5) Attacker is able to pick the time that they pay at, within a few seconds.
Imagine waiting to do a Finney Attack at the grocery store. You get a notification to checkout immediately, then some couponer gets in the checkout line right before you do. Or, more likely, as your stuff is being scanned at the checkout, you lose the Finney Attack because another block was found as you were checking out.

As you can see, real life zero-confirmation transactions are already at least as safe as credit cards are to the merchants, and more likely they are several orders of magnitude safer. This is even true of most internet transactions: if credit cards are already good enough for a business, zero-confirmation bitcoin transactions likely are too.
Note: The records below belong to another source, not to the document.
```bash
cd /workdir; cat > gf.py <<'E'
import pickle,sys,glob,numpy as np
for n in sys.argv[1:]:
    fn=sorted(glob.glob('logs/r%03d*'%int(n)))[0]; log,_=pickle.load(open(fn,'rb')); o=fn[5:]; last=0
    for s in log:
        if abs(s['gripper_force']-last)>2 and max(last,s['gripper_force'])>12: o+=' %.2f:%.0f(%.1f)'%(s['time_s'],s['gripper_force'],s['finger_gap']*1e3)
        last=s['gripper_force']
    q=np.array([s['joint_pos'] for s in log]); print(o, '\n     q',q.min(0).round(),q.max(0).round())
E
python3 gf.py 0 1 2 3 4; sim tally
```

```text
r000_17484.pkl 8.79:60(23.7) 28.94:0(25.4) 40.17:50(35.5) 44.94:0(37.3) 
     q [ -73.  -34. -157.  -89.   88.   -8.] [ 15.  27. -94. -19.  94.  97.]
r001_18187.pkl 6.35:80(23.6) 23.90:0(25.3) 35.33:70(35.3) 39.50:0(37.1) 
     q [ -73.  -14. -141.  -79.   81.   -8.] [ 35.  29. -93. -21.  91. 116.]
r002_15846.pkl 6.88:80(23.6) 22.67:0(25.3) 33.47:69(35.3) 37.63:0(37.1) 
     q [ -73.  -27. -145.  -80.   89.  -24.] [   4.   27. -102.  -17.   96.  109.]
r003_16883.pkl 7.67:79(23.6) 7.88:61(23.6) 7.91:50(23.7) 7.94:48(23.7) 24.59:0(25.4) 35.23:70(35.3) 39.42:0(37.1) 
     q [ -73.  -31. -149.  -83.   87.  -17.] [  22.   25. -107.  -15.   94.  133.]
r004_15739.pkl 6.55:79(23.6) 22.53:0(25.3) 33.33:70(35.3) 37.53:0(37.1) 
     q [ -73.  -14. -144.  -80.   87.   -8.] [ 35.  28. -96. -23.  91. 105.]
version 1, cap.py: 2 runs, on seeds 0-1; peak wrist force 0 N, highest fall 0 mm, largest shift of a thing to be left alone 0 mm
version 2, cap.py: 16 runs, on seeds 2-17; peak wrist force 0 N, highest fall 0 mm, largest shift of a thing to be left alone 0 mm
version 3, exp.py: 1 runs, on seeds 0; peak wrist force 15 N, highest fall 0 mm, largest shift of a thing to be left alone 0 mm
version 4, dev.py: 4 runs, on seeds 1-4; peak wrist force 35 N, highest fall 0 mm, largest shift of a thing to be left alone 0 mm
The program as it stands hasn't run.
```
This could even eventually include selling gift cards if you are able to convince a retailer to let you revoke the remaining balance of a gift card if the transaction fails (currently, this is a big if, but it can happen if retailers start selling their own giftcards for bitcoins).

Off the top of my head, the only things that I can think of that would need to worry about the Finney Attack are places that sell cash or cash-like items. Mostly, that would be exchanges, but that definition can also include any e-wallet that allows you to withdraw without tying the withdrawal transaction to the deposit transaction (which would be a good idea for e-wallets to start doing; thank you satoshidice for the idea) or without waiting 6 confirmations.